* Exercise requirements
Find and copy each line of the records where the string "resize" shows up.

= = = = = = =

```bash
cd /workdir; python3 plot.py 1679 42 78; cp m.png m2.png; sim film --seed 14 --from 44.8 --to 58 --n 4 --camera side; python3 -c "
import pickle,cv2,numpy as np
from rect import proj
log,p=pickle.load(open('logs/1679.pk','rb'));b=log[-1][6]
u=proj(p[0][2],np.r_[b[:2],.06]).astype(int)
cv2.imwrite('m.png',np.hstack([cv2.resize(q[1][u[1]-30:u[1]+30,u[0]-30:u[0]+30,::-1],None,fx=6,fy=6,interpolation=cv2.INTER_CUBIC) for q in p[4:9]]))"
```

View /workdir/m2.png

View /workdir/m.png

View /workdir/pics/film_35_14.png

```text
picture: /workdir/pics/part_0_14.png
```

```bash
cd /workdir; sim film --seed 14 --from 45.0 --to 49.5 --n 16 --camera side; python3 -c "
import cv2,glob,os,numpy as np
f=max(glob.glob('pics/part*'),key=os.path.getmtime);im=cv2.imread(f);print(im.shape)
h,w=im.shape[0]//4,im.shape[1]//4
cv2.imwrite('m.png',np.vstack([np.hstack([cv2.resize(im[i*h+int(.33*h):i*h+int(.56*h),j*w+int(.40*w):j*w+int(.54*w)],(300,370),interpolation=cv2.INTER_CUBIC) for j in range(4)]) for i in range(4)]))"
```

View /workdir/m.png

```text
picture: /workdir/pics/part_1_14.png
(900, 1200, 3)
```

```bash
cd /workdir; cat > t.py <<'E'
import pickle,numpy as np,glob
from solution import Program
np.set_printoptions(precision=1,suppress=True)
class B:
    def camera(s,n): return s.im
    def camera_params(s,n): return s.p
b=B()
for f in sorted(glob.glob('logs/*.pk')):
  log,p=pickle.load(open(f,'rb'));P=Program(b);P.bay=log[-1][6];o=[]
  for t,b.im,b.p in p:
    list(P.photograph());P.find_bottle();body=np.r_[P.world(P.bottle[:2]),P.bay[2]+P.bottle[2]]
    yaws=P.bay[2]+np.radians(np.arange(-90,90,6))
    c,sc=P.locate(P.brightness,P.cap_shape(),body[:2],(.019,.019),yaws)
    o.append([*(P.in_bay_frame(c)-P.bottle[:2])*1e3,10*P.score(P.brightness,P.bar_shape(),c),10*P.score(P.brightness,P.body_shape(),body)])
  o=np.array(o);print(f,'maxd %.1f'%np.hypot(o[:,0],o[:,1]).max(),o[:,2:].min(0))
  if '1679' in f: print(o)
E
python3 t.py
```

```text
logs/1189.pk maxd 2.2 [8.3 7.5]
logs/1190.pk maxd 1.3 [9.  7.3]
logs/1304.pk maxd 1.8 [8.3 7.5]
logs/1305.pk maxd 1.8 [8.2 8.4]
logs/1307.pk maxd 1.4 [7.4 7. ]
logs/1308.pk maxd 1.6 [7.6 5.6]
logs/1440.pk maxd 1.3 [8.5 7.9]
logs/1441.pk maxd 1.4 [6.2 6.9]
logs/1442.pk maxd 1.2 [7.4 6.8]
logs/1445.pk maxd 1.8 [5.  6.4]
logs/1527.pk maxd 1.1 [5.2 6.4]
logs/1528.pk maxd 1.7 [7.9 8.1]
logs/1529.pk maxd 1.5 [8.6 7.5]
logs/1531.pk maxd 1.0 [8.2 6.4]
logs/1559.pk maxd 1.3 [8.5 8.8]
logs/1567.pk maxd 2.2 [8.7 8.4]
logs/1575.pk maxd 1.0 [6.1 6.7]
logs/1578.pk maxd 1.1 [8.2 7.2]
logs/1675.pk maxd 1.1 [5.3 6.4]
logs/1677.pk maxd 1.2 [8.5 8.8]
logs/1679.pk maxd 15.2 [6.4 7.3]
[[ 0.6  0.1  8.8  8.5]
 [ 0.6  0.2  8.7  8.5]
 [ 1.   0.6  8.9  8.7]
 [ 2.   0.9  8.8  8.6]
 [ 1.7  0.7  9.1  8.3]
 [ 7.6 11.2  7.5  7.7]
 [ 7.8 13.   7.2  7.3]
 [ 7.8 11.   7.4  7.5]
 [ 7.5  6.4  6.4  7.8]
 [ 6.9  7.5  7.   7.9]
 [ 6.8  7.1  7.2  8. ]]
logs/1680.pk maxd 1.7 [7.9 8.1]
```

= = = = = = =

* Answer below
cv2.imwrite('m.png',np.hstack([cv2.resize(q[1][u[1]-30:u[1]+30,u[0]-30:u[0]+30,::-1],None,fx=6,fy=6,interpolation=cv2.INTER_CUBIC) for q in p[4:9]]))"
cv2.imwrite('m.png',np.vstack([np.hstack([cv2.resize(im[i*h+int(.33*h):i*h+int(.56*h),j*w+int(.40*w):j*w+int(.54*w)],(300,370),interpolation=cv2.INTER_CUBIC) for j in range(4)]) for i in range(4)]))"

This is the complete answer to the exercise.